Конечно, и в «Ничто» Лафорет восторгалась величием бабушки, ничего не просящей, ничего не ждущей от людей, кроме возможности бесконечно отдавать себя родным и неродным детям. Но бабушка вовсе не представлена как идеал, противостоящий всем другим персонажам, олицетворяющим разного рода людские несовершенства. На первом плане романа все же не бабушка, а Андрея — воплощение активного отношения к жизни. Андрея любит бабушку, преклоняется перед ее самопожертвованием, но в то же время понимает, что кроткое самопожертвование не может спасти ни Романа от самоубийства, ни Хуана от безумия. Кроме того, и это самое важное, бабушка приносит себя в жертву бесконечно любимым ею людям. А героини повестей слишком часто ведомы не любовью, а «призывом» бога, идеей христианского милосердия. Потому и кажутся они не живыми, любящими и страдающими существами (какой была бабушка), а пассивными орудиями божественной воли, избранными за их смирение. Воистину «блаженны нищие духом»…
Перелом в сознании и творчестве Кармен Лафорет произошел в начале 50-х годов. В это время франкистское государство несколько стабилизировалось. Партизанское движение было подавлено, время массовых выступлений рабочего класса и студенчества еще не наступило. Диктатура стремилась к консолидации испанского общества — и чтобы упрочить власть, и чтобы продемонстрировать свою незыблемость западным державам, чье покровительство пытался себе снискать Франко. Важнейшим средством консолидации была религия. Одним из первых шагов Франко на международной арене было заключение конкордата с папским престолом. Внутри Испании все более влиятельной становится группа сторонников так называемой интеграции церкви и государства, то есть постепенного полного их сращения. Активно действуют светские католические организации «Аксьон католика» и «Опус деи». Многие министры, ученые, журналисты становятся членами «Опус деи» и проводниками его доктрины в разных областях общественной жизни. Один из руководителей и идеологов «Опус деи» Рафаэль Кальво Серер в книге «Политика интеграции» с восторгом пишет о франкистской Испании, приближающейся, по его мнению, к идеальному католическому государству: «Влияние церкви — это реальность испанской жизни во всех ее сферах: у семейного очага и в школе, в конторе и на улице, на заводе и в казарме, в университете и в театре, в развлечениях, нравах и даже в интимных отношениях».

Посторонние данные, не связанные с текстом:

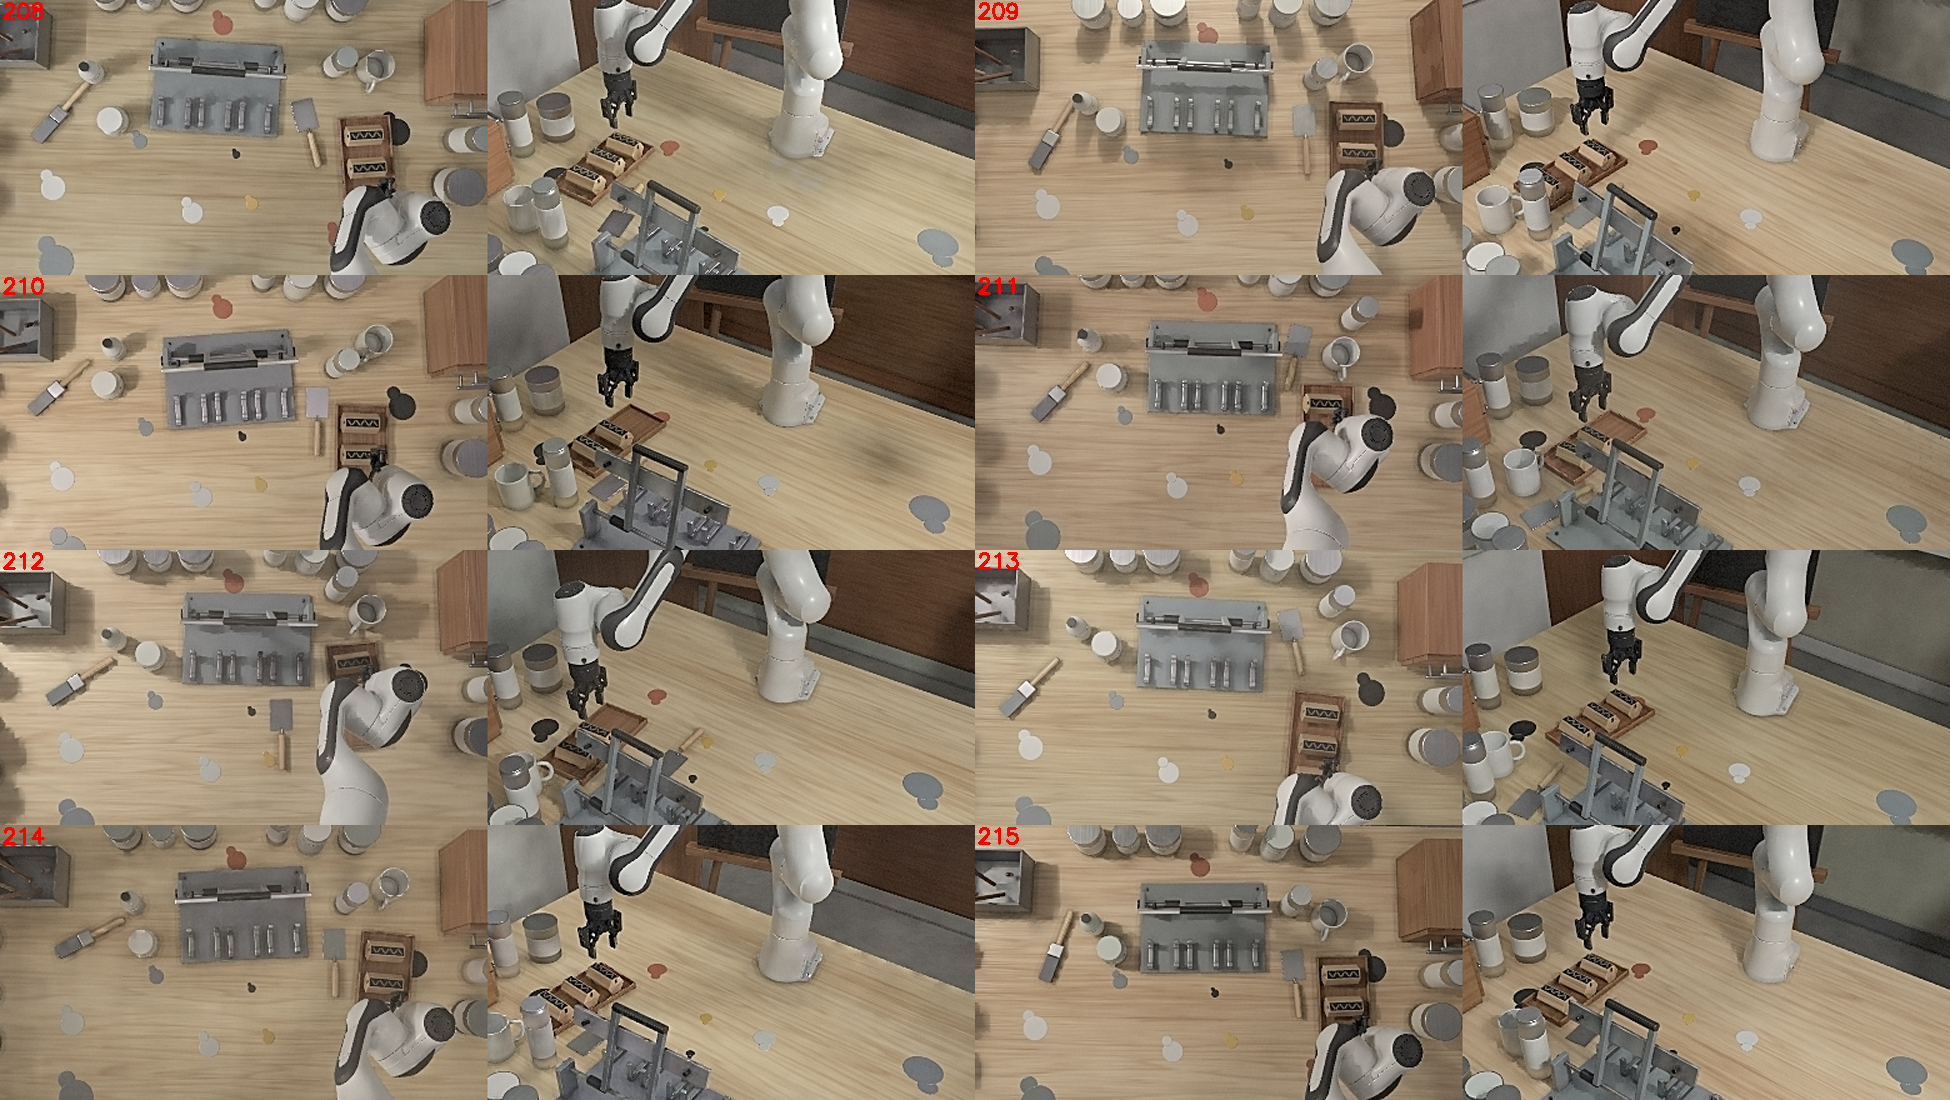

В числе испанских интеллигентов, оказавшихся тогда втянутыми в сферу влияния церкви, была и Кармен Лафорет. В предисловии к роману «Новая женщина», вышедшему в 1956 году, она рассказывает: «Событием, которое обусловило тематику этого романа, было мое собственное обращение в католическую веру в декабре 1951 года. Конечно, я и раньше могла называться католичкой, поскольку была крещена при рождении, но на самом деле, выйдя из детского возраста, я совершенно не заботилась о религии и не отправляла ее обрядов, казавшихся мне бессмысленными и заплесневевшими». Подобно самой писательнице, героиня романа Паулина испытывает внезапное «просветление» и не только пылко и ревностно отдается религиозным обрядам, но и видит в религиозных догматах единственный путеводитель по всем житейским сложностям. «Этот роман демонстрирует католическое решение одной из мучительных человеческих проблем», — заявляет Кармен Лафорет.